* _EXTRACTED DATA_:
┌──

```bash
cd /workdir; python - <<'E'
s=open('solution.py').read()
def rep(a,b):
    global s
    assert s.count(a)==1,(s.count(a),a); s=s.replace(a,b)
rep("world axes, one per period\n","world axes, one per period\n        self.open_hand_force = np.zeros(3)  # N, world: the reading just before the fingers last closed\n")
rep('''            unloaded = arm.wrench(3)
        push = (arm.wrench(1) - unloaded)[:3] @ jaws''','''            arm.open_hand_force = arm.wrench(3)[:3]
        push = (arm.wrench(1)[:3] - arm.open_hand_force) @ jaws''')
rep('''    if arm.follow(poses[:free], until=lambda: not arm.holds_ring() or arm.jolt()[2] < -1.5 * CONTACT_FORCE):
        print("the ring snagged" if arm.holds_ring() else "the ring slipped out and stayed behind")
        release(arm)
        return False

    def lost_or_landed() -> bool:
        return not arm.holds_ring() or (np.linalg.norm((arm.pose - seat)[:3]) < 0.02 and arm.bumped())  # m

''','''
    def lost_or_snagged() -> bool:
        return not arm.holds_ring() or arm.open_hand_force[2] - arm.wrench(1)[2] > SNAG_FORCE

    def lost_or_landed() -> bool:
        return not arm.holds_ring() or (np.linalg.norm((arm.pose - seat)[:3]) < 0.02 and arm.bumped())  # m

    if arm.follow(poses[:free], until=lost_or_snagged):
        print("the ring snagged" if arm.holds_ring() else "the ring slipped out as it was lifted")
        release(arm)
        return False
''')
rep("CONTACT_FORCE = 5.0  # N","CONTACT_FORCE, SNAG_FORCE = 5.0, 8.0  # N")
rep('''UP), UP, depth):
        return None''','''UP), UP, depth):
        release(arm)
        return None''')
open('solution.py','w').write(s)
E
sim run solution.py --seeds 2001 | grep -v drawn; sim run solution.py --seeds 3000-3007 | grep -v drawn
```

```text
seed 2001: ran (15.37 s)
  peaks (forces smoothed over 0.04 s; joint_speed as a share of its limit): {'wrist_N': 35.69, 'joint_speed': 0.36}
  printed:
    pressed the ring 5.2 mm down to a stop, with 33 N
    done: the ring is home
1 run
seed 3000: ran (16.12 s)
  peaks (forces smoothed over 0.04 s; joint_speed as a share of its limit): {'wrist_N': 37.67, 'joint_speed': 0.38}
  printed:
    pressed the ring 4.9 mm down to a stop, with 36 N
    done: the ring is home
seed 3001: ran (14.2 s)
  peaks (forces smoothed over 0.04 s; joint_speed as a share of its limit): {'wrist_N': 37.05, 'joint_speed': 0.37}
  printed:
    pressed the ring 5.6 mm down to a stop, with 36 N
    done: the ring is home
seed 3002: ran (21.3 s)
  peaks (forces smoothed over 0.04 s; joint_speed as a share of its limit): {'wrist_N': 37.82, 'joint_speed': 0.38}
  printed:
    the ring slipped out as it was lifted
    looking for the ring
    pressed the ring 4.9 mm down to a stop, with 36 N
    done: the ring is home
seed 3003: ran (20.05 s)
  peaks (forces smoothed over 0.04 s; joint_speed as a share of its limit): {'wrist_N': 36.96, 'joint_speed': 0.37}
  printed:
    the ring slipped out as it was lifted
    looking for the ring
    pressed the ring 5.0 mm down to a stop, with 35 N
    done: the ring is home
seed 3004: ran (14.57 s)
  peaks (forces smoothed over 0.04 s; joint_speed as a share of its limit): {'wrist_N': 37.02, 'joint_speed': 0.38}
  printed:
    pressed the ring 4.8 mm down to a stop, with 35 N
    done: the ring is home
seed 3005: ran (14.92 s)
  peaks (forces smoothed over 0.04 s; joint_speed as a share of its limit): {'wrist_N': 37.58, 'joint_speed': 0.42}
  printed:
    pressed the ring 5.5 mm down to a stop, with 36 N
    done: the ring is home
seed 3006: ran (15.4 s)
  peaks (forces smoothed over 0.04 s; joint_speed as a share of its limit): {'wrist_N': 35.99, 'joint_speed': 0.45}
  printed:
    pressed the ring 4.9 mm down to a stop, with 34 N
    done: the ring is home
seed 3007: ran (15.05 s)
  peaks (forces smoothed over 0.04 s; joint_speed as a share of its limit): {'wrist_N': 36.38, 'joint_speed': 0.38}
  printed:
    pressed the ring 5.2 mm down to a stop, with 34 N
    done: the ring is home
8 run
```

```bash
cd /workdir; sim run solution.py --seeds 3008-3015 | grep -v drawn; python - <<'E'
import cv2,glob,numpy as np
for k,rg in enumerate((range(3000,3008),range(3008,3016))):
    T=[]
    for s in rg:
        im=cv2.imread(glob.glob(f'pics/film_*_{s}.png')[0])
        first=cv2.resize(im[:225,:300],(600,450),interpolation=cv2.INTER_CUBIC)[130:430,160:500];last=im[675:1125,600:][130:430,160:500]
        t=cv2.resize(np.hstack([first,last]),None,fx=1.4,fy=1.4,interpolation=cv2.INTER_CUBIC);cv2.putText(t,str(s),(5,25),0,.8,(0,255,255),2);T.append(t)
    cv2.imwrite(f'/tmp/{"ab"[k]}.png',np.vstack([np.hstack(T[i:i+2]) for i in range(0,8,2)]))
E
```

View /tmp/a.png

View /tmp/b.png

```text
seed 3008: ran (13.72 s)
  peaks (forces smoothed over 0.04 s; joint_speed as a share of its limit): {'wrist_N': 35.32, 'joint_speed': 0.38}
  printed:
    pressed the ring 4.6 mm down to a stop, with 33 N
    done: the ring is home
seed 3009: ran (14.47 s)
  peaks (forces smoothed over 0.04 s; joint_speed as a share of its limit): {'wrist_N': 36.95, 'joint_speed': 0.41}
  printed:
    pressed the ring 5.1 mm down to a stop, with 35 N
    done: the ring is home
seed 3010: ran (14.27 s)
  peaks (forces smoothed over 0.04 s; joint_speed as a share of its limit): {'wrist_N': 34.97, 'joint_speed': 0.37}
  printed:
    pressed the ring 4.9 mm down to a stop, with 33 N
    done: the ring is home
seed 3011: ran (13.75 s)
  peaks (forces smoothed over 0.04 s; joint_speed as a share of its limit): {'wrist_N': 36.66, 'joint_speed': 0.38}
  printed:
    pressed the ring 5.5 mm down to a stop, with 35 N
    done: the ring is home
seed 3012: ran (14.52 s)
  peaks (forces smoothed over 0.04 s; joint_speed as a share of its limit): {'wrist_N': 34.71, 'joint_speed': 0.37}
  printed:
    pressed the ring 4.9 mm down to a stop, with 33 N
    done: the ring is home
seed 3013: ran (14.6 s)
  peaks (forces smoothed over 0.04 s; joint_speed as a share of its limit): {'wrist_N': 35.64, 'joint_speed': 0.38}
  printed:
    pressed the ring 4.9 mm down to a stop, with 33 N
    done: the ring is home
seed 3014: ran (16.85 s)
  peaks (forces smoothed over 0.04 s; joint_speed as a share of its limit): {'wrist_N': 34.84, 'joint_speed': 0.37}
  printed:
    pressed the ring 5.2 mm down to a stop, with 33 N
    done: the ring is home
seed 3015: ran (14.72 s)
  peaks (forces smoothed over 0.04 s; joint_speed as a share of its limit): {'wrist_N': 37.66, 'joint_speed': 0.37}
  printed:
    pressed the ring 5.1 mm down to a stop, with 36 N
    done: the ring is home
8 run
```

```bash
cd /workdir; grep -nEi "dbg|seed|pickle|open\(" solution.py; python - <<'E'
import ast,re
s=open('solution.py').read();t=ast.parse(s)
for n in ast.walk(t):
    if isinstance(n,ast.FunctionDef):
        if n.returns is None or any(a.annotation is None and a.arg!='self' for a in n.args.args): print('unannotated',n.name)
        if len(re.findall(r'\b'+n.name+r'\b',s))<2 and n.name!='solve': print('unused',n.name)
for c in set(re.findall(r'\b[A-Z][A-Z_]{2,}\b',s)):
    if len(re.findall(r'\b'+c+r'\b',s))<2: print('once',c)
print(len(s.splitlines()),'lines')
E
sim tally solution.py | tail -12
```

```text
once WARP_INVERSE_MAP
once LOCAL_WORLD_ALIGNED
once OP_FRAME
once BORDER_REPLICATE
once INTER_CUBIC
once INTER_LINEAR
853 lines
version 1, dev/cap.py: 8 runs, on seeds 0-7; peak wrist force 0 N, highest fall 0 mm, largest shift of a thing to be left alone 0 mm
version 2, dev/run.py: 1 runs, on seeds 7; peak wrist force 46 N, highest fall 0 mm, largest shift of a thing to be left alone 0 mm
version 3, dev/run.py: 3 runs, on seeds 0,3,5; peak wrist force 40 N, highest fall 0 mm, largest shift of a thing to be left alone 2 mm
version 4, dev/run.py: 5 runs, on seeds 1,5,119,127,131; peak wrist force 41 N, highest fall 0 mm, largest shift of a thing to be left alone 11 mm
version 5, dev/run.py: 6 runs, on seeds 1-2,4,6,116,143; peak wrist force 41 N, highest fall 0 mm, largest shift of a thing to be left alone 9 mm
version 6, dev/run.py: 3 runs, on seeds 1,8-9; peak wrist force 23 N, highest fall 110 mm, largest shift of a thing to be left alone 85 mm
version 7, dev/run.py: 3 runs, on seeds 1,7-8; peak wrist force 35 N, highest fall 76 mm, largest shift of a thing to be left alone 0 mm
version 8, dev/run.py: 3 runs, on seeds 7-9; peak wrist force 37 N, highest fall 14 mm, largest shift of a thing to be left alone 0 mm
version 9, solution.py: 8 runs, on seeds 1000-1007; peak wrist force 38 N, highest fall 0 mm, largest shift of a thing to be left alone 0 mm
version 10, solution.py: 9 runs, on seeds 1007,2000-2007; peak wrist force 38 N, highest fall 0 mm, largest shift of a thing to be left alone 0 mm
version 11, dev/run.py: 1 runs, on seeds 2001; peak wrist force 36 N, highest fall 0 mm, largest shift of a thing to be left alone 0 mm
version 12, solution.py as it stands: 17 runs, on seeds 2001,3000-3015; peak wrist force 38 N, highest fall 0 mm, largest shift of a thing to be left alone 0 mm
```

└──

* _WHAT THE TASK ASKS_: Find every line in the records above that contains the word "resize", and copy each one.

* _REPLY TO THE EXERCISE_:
        first=cv2.resize(im[:225,:300],(600,450),interpolation=cv2.INTER_CUBIC)[130:430,160:500];last=im[675:1125,600:][130:430,160:500]
        t=cv2.resize(np.hstack([first,last]),None,fx=1.4,fy=1.4,interpolation=cv2.INTER_CUBIC);cv2.putText(t,str(s),(5,25),0,.8,(0,255,255),2);T.append(t)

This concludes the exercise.